In this study, patients with hyponatremia of any severity were found to have a mean increase in hospital cost per admission of $1842, with multivariate analysis demonstrating an associated incremental increase of 8.2%. These results are also comparable to that reported in other retrospective cohort analyses. Shorr et al reported that in‐hospital costs attributed to hyponatremia were $509, and for severe hyponatremia were $1132.23 Callahan et al reported a $1200 increase in costs per admission for patients with mild‐to‐moderate hyponatremia, and a $3540 increase for patients with moderate‐to‐severe hyponatremia, in comparison to non‐HN patients.22

The Institute for Healthcare Improvement reports that hospitalizations account for nearly one‐third of the $882 billion spent on healthcare in the US in 2011, and that a substantial fraction of all hospitalizations are readmissions.13, 24 A recent meta‐analysis of 30‐day hospital readmission rates found 23.1% were classified as avoidable.25 Readmission rates of HN patients in comparison to non‐HN patients have been reported in 3 other studies, all of which were conducted on clinical trial patients with heart failure.7, 8, 26 Two of these studies, which evaluated only patients with acute class IV heart failure,8, 26 reported that hyponatremia was associated with a significant increase in readmission rates (up to 20% higher), and the other, which evaluated any patients hospitalized for heart failure, did not.7 The differences there may be partially attributed to the differences in heart failure severity among patient populations, as hyponatremia is an independent predictor of worsening heart failure.
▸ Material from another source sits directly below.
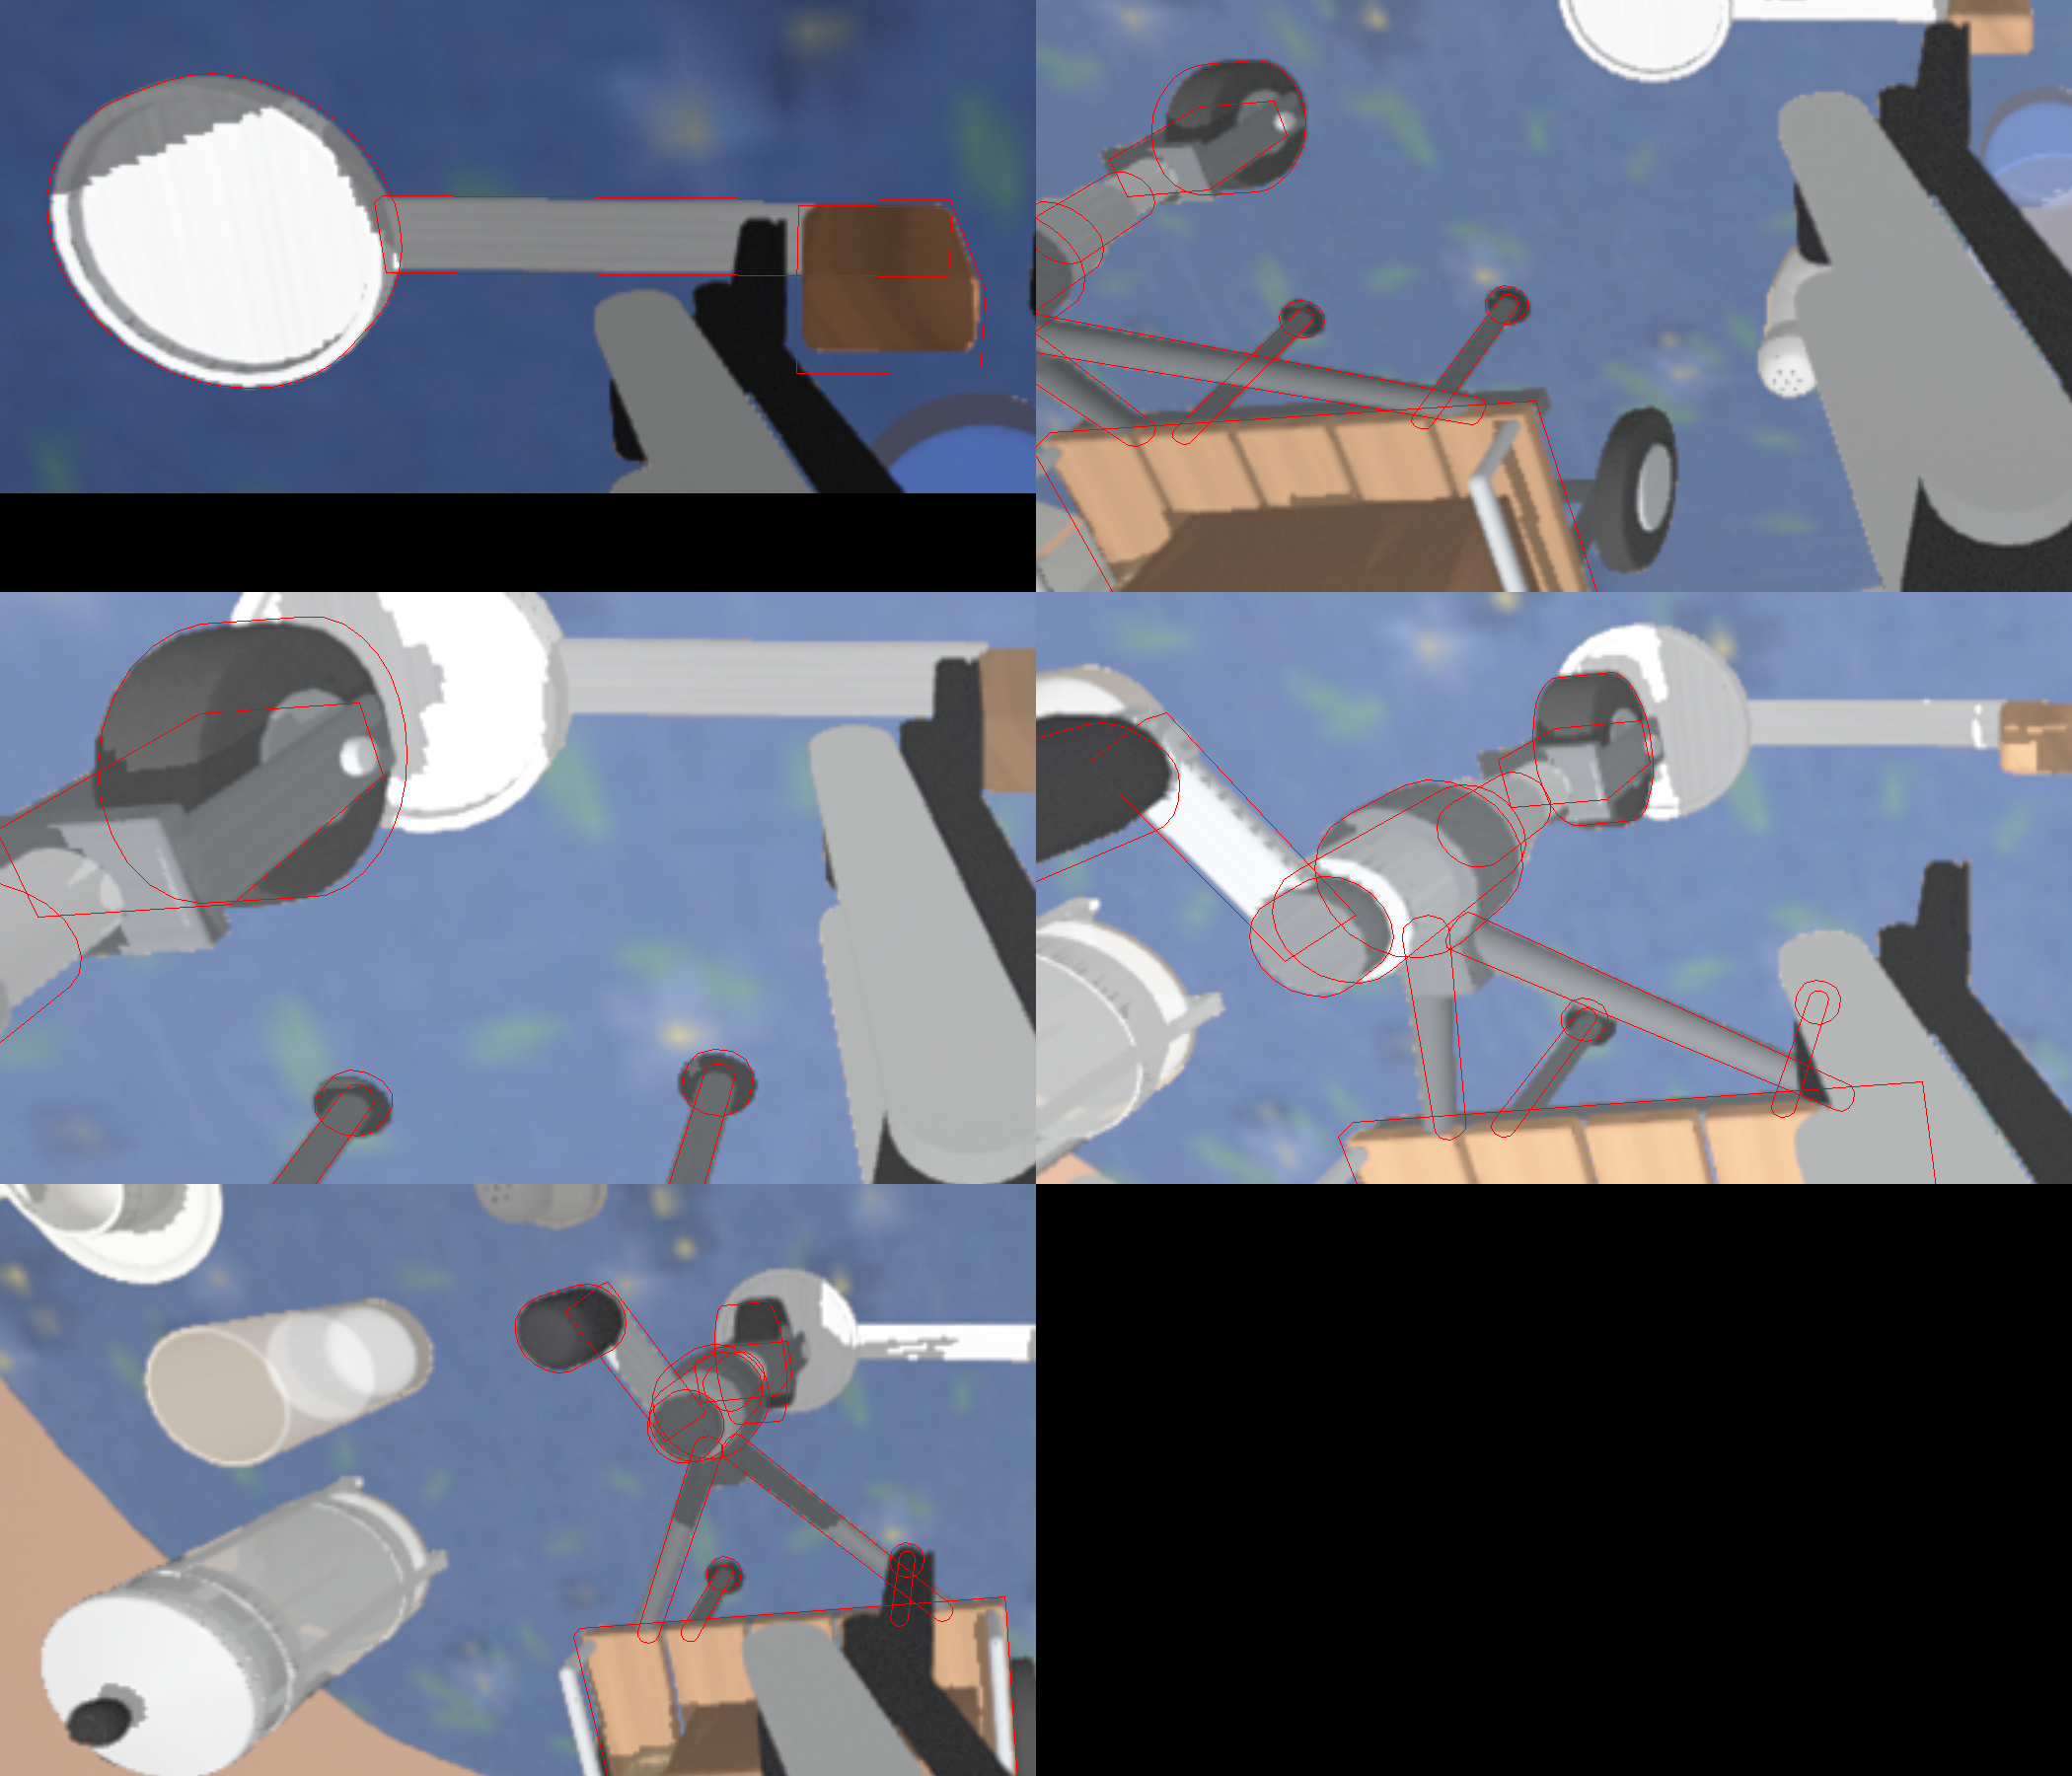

The only published study to date on the influence of hyponatremia on readmission rates in the real‐world was conducted by Scherz et al, who reported that the co‐occurrence of hyponatremia in patients with acute pulmonary embolism, discharged from 185 hospitals in Pennsylvania, was independently associated with an increased readmission rate of 19.3%.27 In the present study, hyponatremia was associated with an incremental increase ranging between 14% and 17% for hospital readmission for any cause. It was conducted on a patient population in which hyponatremia was resultant from many causes, and not all patients had a serious comorbid condition. Also, the HN and non‐HN cohorts were matched for comorbidity prevalence and disease severity, and in other studies they were not. Therefore, the results of this study importantly imply that hyponatremia, whether it is resultant from a serious disease or any other cause substantially increases the healthcare burden. The implementation of strategies to prevent hospital readmissions may play an important role in reducing the healthcare burden of hyponatremia, and future studies are warranted to evaluate this hypothesis alongside evaluation of the outpatient hyponatremia burden.

The limitations of this study include, firstly, that it is only representative of inpatient hospital costs, and excludes outpatient healthcare utilization and costs. Secondly, this study utilized the Premier Hospital Database for patient selection, and laboratory testing data for serum sodium level are not available in this database; therefore, the severity of hyponatremia could not be accurately established in the HN patient population. Thirdly, the occurrence of hyponatremia in patients with some diseases is a marker of disease severity, as is the case with congestive heart failure and cirrhosis.23, 28 Our study did not adjust for the specific disease (eg, CHF) severity, which may influence the results. Future research is needed to evaluate the impact of hyponatremia on underlying disease severity of other diseases, and how its co‐occurrence may influence healthcare resource utilization and cost in each case. Although the Premier Hospital Database contains information from a large number of hospitals across the US, it is possible that it may not be representative of the entire US population of HN patients. Additionally, billing and coding errors and missing data could potentially have occurred, although the large patient population size likely precludes a large impact on the results of this study. Finally, the frequency of use of fluid restriction in these hospital settings could not be chronicled, thus limiting the ability to assess therapies and treatment modalities in use.